Часть вторая. Продолжение.
* * *
"Вокзал" - это огромное цокольное помещение с узкими дверями отстойников по бокам. Здесь принимают и сдают в этап. Широкая дверь, обитая железом, вела в тамбур, где уже стояли автозаки. Конвой топтался у этой двери. Здоровые, сытые солдаты ВВ с автоматами. Раздался лай собак. Нас сунули в правый, ближний к выходу, отстойник. Как только захлопнулась дверь, Солдат сказал:
- Конвой херовый, по мордам вижу.
Мы присели на корточки. Тускло светала лампочка, забранная решеткой под потолком.
- Так кто ты, Фраер? Я про тебя много слышал. Баксы в камере открыто держал. "Тёлку" от приговора спас, еще по той тюрьме про тебя базар шел. Так кто ты?
- Я человек, Солдат.
- Понятно. Давно сидишь?
- Целую жизнь, - ответил я.
- Понятно.
Мы помолчали. Закурили по последней сигарете, все равно отберут. Солдат вдруг заговорил, жадно затягиваясь сигаретой:
- На мне два трупа, год назад в карауле завалил начкара и сержанта. Никому не рассказывал, а тебе расскажу. Я сам из Москвы. Папа бизнесмен хренов, а мать шлюха валютная.

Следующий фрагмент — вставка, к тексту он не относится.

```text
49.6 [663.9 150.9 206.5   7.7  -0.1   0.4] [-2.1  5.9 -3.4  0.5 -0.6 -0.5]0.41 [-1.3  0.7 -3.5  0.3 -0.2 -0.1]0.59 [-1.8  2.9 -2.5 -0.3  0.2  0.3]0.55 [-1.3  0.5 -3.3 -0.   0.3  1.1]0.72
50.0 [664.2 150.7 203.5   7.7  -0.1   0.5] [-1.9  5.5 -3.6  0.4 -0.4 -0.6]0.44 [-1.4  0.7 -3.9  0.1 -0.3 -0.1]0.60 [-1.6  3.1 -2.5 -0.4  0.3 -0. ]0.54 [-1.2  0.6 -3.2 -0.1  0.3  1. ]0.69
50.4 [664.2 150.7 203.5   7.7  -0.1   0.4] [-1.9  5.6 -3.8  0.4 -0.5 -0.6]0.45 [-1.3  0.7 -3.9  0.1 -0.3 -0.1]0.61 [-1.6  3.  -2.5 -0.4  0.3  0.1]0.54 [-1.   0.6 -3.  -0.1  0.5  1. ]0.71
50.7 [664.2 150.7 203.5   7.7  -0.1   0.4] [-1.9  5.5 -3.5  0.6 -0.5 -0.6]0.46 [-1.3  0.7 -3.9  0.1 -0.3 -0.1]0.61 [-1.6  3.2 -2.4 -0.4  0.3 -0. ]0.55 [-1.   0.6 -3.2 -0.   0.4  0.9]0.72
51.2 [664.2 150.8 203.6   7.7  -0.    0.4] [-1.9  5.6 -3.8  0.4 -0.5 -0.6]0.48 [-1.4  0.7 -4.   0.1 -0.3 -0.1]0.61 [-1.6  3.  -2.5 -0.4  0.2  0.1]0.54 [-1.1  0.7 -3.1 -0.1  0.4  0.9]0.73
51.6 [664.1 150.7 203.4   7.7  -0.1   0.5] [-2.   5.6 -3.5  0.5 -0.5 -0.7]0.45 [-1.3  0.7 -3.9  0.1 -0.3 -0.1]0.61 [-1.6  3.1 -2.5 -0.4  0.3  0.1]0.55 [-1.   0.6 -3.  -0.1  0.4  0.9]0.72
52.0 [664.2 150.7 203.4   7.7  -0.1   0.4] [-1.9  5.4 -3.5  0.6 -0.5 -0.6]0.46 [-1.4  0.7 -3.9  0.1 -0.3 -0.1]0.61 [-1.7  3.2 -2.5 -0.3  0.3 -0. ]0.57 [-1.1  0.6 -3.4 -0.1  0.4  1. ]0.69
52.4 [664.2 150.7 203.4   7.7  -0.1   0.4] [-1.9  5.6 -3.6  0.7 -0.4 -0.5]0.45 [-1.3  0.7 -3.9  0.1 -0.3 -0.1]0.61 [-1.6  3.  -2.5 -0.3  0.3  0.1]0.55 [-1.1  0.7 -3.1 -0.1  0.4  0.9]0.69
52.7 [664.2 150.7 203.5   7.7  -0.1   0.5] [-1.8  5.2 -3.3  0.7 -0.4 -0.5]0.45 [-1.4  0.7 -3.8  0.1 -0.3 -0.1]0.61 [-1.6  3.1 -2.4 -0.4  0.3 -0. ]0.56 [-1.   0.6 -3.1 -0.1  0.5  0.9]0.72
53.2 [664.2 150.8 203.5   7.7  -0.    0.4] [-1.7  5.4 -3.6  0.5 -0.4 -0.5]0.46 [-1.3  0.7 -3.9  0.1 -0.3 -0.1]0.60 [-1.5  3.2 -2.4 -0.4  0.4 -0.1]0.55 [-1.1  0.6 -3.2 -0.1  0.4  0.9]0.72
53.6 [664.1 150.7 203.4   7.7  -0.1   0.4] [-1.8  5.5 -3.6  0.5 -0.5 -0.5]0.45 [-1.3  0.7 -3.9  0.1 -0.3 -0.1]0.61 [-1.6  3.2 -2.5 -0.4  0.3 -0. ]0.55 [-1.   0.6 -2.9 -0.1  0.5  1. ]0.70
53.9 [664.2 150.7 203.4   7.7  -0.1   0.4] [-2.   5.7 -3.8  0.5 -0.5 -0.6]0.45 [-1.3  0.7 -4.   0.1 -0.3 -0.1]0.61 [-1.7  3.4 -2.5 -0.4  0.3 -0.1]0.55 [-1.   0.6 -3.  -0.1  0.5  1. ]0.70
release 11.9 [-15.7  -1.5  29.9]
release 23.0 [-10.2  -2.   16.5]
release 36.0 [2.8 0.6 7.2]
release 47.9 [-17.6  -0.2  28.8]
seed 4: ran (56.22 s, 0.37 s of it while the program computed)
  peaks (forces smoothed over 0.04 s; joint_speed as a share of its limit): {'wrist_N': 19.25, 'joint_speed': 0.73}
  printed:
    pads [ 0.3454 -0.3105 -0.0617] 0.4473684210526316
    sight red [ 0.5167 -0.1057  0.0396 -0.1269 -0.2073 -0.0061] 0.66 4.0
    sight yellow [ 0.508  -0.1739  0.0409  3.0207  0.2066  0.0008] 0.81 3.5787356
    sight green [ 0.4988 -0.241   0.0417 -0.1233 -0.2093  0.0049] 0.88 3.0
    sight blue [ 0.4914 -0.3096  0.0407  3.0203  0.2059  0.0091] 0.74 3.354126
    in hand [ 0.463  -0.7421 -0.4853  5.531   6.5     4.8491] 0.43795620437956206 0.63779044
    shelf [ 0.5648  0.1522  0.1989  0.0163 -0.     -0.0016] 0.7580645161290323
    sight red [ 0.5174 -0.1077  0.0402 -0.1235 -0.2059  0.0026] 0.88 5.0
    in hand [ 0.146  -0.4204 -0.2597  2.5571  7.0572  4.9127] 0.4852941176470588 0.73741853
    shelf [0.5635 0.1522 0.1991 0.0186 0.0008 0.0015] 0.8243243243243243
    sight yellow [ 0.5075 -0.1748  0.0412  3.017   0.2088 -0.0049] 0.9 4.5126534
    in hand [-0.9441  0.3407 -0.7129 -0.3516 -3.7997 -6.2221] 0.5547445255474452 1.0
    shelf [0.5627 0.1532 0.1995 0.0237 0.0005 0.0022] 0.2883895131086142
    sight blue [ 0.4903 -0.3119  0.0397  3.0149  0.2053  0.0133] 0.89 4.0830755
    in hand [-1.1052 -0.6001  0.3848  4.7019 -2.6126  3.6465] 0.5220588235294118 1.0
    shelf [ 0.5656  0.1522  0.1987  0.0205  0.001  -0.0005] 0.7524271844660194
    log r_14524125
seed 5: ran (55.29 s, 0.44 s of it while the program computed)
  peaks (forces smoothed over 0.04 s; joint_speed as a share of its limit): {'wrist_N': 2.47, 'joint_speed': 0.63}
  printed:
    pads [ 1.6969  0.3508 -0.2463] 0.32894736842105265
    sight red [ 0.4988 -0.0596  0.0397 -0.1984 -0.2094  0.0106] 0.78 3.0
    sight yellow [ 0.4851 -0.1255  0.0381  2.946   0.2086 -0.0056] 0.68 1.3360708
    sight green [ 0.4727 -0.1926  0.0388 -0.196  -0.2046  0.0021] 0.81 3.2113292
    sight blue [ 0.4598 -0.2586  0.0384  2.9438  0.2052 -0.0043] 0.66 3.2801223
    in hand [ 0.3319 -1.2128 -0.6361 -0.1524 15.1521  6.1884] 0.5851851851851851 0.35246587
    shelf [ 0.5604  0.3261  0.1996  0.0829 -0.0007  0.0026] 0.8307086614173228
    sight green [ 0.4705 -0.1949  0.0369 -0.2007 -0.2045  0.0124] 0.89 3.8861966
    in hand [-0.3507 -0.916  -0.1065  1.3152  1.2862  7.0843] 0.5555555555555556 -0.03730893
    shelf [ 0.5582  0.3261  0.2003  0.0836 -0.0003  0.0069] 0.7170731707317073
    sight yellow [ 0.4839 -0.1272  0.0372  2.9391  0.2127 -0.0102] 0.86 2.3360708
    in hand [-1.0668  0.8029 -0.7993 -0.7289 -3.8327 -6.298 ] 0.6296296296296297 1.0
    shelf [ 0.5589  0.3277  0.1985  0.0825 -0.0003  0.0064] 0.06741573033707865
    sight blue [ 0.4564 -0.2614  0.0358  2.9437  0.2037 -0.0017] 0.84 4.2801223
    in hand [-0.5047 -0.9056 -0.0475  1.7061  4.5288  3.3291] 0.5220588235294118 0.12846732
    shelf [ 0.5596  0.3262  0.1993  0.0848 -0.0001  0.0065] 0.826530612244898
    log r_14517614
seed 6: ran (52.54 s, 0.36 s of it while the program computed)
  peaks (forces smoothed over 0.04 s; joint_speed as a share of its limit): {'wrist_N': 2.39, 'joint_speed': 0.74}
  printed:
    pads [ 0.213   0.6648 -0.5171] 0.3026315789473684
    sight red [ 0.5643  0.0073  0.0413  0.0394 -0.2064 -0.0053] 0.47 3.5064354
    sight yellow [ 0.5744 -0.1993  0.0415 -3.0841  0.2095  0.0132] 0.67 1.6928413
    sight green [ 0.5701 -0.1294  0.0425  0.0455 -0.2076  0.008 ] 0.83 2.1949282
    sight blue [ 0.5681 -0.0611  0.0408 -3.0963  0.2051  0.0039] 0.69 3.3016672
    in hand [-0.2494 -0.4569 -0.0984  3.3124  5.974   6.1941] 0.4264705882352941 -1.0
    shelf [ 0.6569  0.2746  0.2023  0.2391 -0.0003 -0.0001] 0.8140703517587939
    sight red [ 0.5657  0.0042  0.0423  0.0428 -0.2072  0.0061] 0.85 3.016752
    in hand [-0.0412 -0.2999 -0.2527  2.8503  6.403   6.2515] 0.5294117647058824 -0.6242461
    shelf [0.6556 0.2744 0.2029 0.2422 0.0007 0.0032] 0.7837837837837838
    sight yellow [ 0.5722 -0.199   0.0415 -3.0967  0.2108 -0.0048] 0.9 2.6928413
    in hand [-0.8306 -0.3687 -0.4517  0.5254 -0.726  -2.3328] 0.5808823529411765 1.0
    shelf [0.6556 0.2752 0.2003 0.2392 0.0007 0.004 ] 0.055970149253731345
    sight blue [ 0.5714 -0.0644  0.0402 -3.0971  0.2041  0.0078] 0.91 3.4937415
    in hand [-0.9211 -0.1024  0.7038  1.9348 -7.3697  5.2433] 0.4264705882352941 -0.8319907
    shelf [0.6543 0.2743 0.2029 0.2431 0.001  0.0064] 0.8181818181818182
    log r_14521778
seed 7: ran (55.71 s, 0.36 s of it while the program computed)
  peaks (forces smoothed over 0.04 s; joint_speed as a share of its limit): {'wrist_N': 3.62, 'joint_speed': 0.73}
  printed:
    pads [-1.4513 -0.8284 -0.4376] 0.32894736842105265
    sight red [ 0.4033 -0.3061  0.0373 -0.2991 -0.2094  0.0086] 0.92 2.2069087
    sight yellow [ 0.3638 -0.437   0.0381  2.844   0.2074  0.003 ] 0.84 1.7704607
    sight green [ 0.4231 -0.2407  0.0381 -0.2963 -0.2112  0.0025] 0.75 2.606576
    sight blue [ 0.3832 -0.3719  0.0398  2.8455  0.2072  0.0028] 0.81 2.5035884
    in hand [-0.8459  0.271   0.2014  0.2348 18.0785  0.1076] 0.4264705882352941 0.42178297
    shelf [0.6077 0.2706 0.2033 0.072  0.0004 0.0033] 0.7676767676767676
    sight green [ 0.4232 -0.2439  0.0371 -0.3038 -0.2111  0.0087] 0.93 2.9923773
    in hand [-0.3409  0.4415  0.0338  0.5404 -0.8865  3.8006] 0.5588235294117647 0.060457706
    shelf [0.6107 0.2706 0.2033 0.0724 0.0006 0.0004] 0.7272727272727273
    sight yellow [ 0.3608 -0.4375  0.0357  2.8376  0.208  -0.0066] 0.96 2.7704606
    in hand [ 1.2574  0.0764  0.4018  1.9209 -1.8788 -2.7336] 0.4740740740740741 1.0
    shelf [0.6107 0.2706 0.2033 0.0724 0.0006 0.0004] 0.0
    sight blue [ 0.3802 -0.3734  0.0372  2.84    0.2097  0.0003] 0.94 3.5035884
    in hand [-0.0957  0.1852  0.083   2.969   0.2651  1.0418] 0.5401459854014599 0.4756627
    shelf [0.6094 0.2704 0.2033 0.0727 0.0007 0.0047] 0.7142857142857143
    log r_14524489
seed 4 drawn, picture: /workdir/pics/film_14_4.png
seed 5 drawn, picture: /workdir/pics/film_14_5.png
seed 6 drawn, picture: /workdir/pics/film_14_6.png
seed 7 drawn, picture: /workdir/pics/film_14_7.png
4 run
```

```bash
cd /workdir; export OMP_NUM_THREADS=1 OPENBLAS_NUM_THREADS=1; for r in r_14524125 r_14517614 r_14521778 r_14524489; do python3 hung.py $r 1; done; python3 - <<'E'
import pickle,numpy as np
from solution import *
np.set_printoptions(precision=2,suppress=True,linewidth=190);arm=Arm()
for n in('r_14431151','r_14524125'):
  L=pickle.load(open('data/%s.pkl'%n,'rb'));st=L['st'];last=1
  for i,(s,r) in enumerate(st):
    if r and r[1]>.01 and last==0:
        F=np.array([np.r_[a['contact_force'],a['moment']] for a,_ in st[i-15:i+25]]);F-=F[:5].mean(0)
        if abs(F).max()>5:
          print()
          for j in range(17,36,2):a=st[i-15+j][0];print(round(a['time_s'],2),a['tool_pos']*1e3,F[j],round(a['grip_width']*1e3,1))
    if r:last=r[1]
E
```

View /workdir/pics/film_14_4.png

- Это как же? - спросил я.
- Не перебивай, - ответил Солдат. - Отец постоянно в загранке, а мать из кабаков не вылазит. До наркоты докатилась, на иглу села. Они давно уже, лет, наверное, десять, не живут, а так, как мать говорила, - ради меня. Я учился в МГУ на историческом, а потом все надоело. Кругом ложь и обман, куда ни кинь, даже в собственной семье лгут друг другу. "Тёлка" у меня была Наташа - Наташенька. Со мной целовалась, а с папиным охранником минетировала, сука. Я их сам на даче поймал. Кинулся на него, а он бычок здоровый,бывший спецназ, раз меня двинул, я и с копыт. "Очнись, - говорит, - сопляк, она сама, сучка, лезет. Думаешь, она тебя любит? Она деньги любит". А тут призыв в армию - я в солдаты. Мама плакать и рыдать, отец в Англии, не успел приехать. А у матери хмырь из Генштаба был, так он на черной "Волге" прикатил на призывной пункт и кричит мне: "Сынок, где хочешь служить?" Вспомнил я папиного охранника, говорю ему: "В спецназе". Мама в слезы, а он: "Сделаю". Потом помотался я по бывшему Союзу. Навоевался. В Душанбе это было, я еще зеленый был, а начкар этот и сержант наркоту крутили. Большие деньги делали. Однажды в горах мы зацепили ходаков - троих таджиков, а у них килограмм сорок "дури". Мы вдвоем с сержантом были, повязали их, а что их вязать? Три доходяги-старики. Сунули нос в мешки, а там "дурь". Сержант кричит, мочим их, а "дурь" я знаю кому сдать. Я вызвал летеху, ну этого начкара, он на вертолете прилетел и к нам по тропиночке поднялся. Мне говорит: "Иди к вертолету". Я и ушел. Только вниз спустился, а наверху автомат заработал. Потом они спустились с мешками. Молча загрузились, и мы улетели. Через три дня на базе, в Подмосковье, мне сержант говорит: "Будешь вякать - грохнем". А еще спустя неделю триста баксов принес: "Доля твоя", - говорит. Да я на гражданке мог этими баксами стены в сортире оклеить. Потом Чечня, там вообще беспредел творили. Сломался я, на иглу присел, только легче не становилось. Зверел все больше и больше. В тот караул они без меня пошли. Я знал, что у них и там свои дела с наркотой, с оружием. В палатке ширнулся, за автомат - и к ним. Палатку ножом разрезал, смотрю - они бабки считают. Ну, я их и грохнул.